Good God in heaven, look at these ugly fucking costumes.

I'm not sure I understand DC Comics' blanket refusal to let superhero costumes look like superhero costumes anymore. Everyone looksl ike they're wearing wetsuits or G.I. Joe uniforms or motorcycle outfits these days. Even the superhero-iest of the "New 52" superhero costumes—like those of Batman, Superman, Aquaman, Green Lantern and Flash—now have to have things likes seams and stiching, plates and helmet.

The above costumes, on the new Phantom Lady and the new Doll Man, are, of course, ugly as sin, but they are somewhat interesting in that The Phantom Lady used to look like this
Her new costume looks a lot more like something a Real Life superhero might wear instead of something a lingerie model might wear, but do note that while trying to make it look more new costume look more functional and realistic, they were sure to make sure her tits were still mostly visible.

Meanwhile, Doll Man used to look like this
and, now that I think about it, that costume also looks a lot like something a 1940s lingerie model might have worn. He and Phantom Lady even shared a color scheme for a bit, before she adopted the green and yellow costume familiar to DC readers.

While Doll Man's new costume makes him look like a M.A.S.K. action figure, I do like the beard. You just don't see enough bearded superheroes these days. Although...say...Doll Man seems to have red hair in that picture, doesn't he?

And there's something familiar about him... hair, beard, DC comic...GASP!

Oh my god.


Is it weird that the art in goofy comic-to-sell make up thing looks to be about 10,000 times better than that of a good 85% of Marvel's Marvel Universe comics (Math!)

It's by Phil Noto yes, but it looks to be a flatter, looser, more illustrator-y style than the one he usually employs. In other words, it's Phil Noto, but I think it's better (or at least more appealing to me personally) Phil Noto.


Anonymous said...

were you aware that Terry Long was supposed to be based on Marv Wolfman? (somewhat, anyway!)

mordicai said...

I dunno, to be fair, the Hulk is pretty cool, but having the US military answering to shadowy overlords is...pretty UnAmerican.

SallyP said...

I'm glad that I'm not the only one who looked at the new Doll Man and thought of Terry Long.


Seriously though.

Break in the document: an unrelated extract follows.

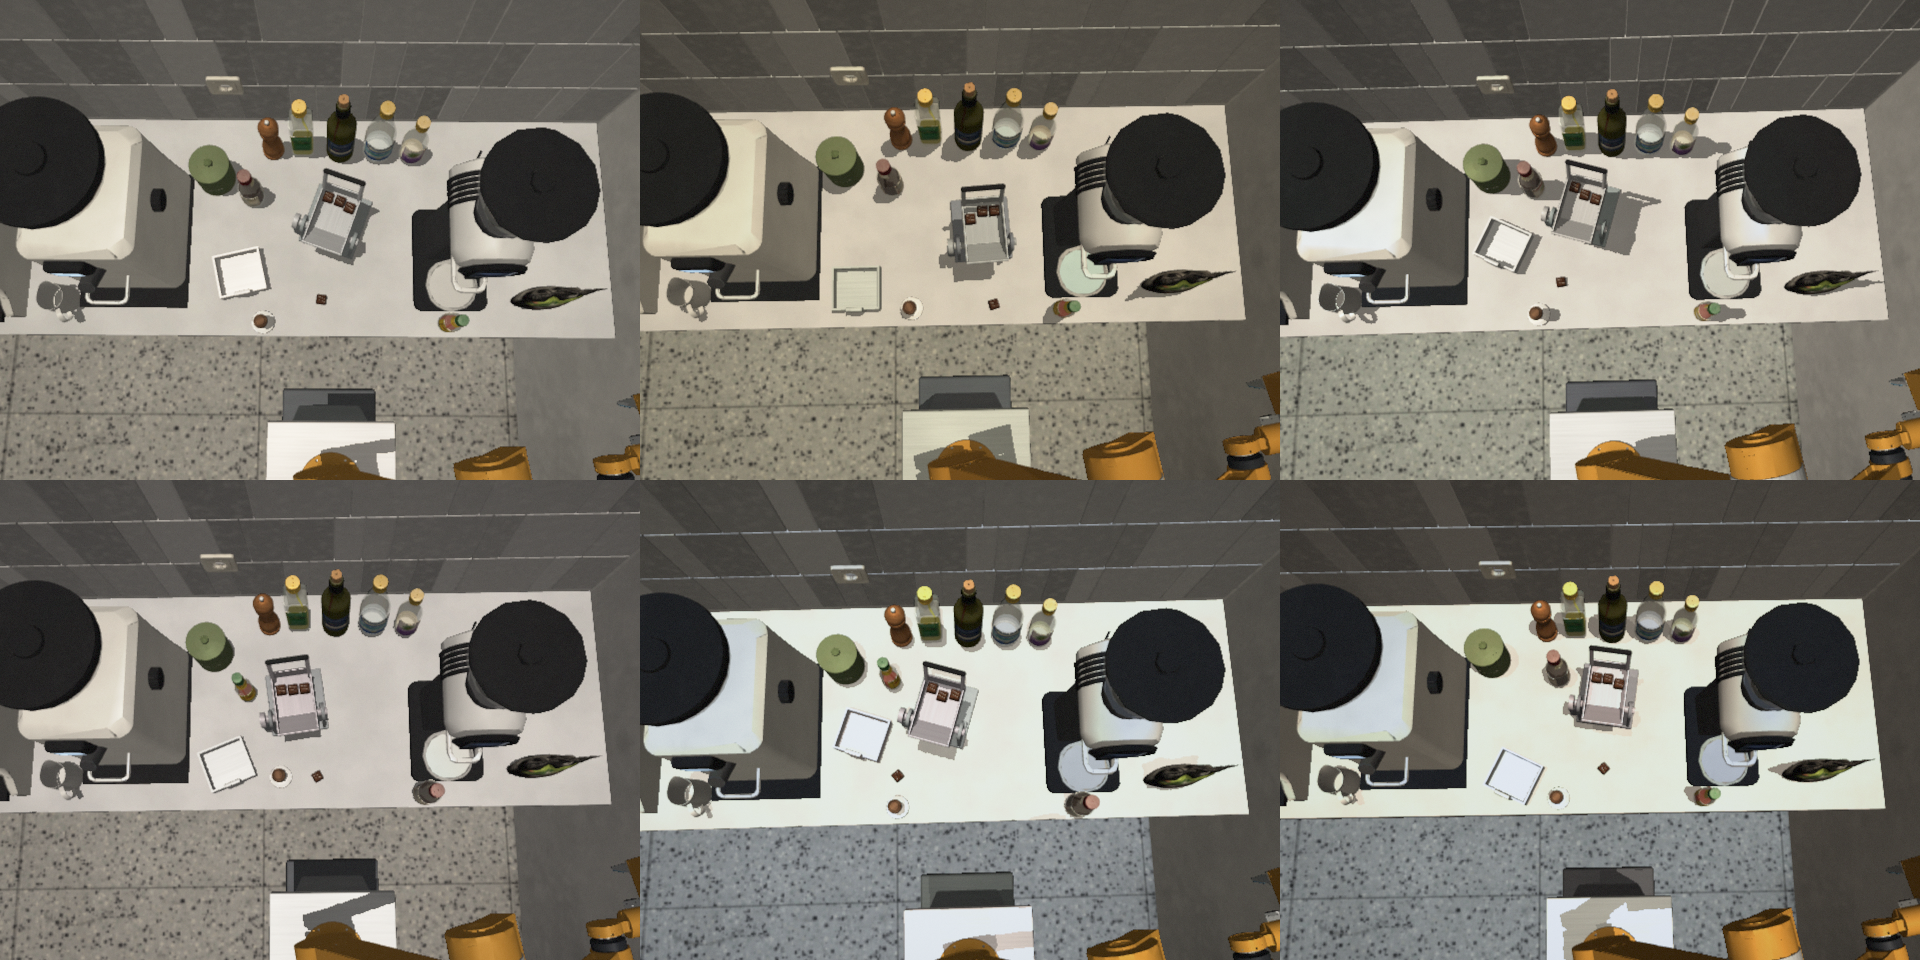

You prefer the Phantom Lady to run around wearing tap pants and a handkerchief over the outfit that Amanda Connor came up with?

Caleb said...


Yeah, I've heard that, but it sounded so disturbing that I pretend to have never heard it.

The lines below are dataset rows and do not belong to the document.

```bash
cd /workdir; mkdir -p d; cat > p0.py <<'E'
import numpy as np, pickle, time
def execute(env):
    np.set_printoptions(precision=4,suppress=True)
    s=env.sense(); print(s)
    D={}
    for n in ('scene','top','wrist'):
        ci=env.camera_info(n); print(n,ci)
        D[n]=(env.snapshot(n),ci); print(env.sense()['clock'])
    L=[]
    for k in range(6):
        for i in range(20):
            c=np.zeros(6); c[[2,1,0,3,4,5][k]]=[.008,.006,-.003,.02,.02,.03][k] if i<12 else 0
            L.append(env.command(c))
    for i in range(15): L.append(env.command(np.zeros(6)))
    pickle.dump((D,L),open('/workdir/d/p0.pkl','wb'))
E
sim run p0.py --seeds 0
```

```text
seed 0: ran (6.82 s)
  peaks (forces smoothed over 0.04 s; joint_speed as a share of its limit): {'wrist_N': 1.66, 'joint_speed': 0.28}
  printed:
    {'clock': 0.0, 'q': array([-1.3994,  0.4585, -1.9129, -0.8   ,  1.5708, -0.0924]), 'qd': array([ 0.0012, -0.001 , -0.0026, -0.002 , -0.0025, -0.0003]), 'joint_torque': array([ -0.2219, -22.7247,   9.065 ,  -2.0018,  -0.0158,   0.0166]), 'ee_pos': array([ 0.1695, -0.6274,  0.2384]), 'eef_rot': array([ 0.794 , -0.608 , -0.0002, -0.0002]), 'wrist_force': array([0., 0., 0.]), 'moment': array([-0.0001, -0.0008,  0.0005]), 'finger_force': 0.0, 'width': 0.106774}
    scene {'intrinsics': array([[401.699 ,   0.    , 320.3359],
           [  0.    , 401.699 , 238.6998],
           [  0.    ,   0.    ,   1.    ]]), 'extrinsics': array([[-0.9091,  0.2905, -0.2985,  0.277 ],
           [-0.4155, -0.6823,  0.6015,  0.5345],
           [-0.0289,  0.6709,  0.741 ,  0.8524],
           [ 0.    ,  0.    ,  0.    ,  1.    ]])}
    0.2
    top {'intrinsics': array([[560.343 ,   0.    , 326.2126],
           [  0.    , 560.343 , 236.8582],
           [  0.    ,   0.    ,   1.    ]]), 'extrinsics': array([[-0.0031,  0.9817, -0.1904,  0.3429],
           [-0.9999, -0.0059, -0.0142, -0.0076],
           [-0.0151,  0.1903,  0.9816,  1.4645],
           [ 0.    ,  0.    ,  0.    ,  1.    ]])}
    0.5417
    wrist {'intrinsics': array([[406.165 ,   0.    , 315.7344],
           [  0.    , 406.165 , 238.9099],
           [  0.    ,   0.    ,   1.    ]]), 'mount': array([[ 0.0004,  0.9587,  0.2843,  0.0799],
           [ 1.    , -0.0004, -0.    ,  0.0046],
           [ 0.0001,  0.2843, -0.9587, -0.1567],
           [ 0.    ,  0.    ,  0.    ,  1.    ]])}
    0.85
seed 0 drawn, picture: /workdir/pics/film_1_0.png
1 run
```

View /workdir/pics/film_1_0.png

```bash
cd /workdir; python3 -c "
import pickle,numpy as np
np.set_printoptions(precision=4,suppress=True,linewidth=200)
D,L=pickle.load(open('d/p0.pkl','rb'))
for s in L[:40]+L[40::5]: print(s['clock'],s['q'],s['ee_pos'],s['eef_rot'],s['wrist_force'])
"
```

Yeah, I like any of the Phantom Lady costumes that have preceded the one on that cover (According to Palmiotti on The Beat comment thread, it was designed by Cully Hamner, who would like to fight anyone dismissive of the project there).

I like the Golden Age ones the best (better than the later ones, with goggles, or that weird looking Acuna version). That's not to say they couldn't possibly be improved upon, but I don't think stripping away the superhero-ness in order to make something functional does that.

And Doll Man's original costume? PERFECT.